Once I was able to understand what tone I had been pushing for, I soon got the mechanical itch to invent a new world, a Steam-punk one, with new players and a whole new story to watch unfold. Eventually after deciding that even though my schedule left little room to run, let alone plan, write and explore such a World I none-the-less decided to try and set up a second, Steam-punkesque weekly Home Campaign. And by the grace of the Internet and all things Science, I did.
And as tough as it was to find my new Steam-punk players, it was an even harder decision for me to finally inform my first group about this ‘other’ party. With assurances that I wasn’t leaving them, I mentioned to my players that this new group would be a Campaign of the Steam-punk variety. As for reply, one of the two budding comedian’s in the group gave me a surprising though not entirely unexpected, grumble-grumble-grumble-Steam-punk!-grumble-grumble-grumble!

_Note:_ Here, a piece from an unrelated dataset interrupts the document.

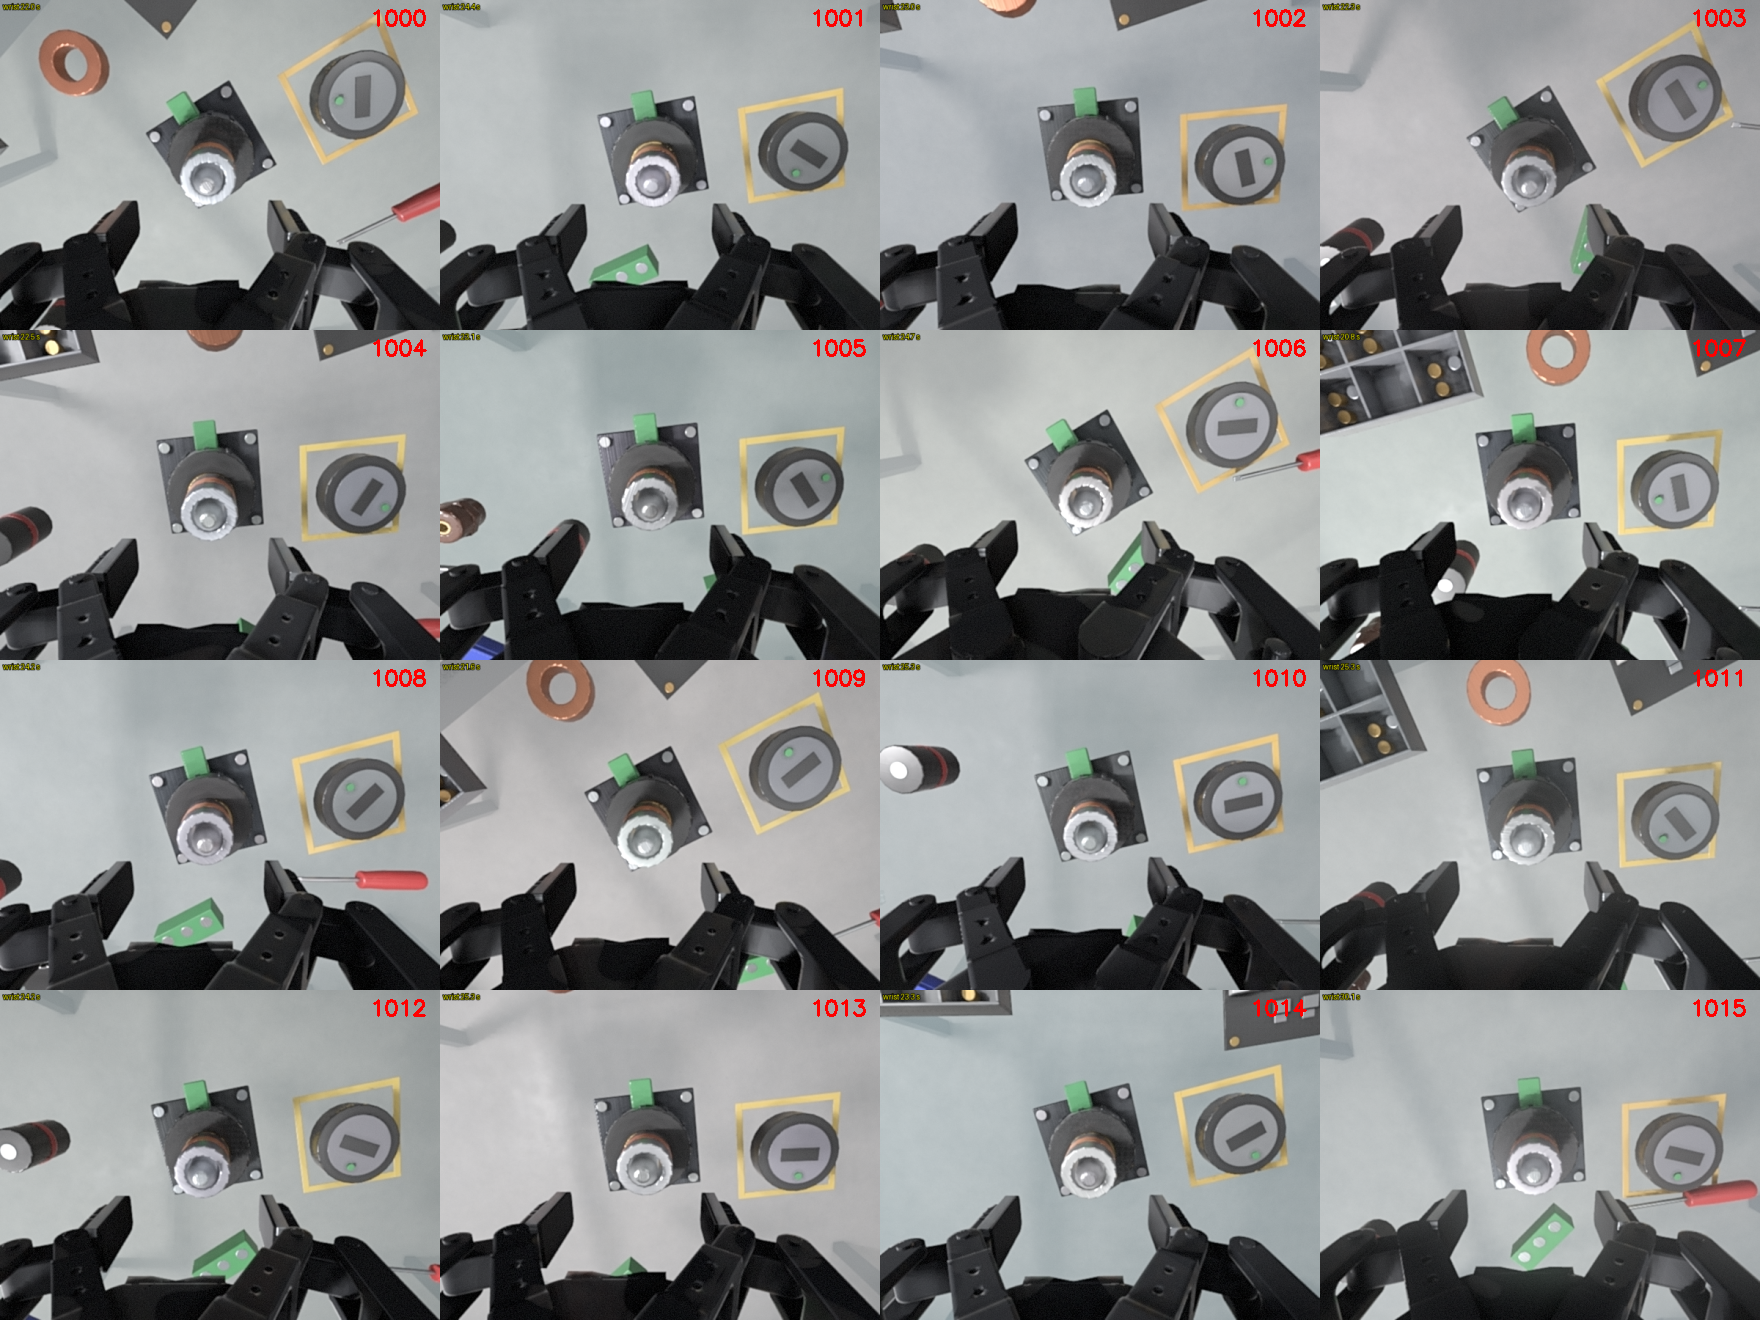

An outspoken bloke and one of the original members of the party, when it came to Steam-punk, his thoughts on the setting were that it was nothing more than English narcissism. It’s also, as he expounded further, a rather exclusionary setting being that it takes place in England during the time of colonization, technological Darwinianism and European elitism. All valid points as well, and ones that to his eyes, given to him by his Dominican parents just to clue you in on his own background, leaves it a bit difficult to immerse oneself in. Again, a good point.
Where his and my opinions diverge regarding Steam-punk is when it comes to context. As a literary form, Steam-punk derives its attitude from an alternate history put forth where computers arrive much earlier. In this parallel time-line, electricity is replaced by steam and Victorian style often trumps form. With Charles Babbage’s Difference Engine the bisecting point along this alternate history there is a fascination in the genre for things which push the boundaries of what has happened into the area of what could have happened, often subversively, hence speculative fiction at its finest. And like most speculative settings it’s really the essence and spirit of the genre that appeals to me and I imagine to the vast majority of other admirers as well of Steam-punk.
This essence is that of a sense of wonder with technology, a wonder that is expressed in gadgetry accessible by a populace using an almost mystical basis to develop these gadgets. It’s the idea of the sole inventor creating new ‘gear’ amidst a back-drop of rapid technological change. Change which is none-the-less welcomed. And change that is counter to what came before, hence the ‘punk’.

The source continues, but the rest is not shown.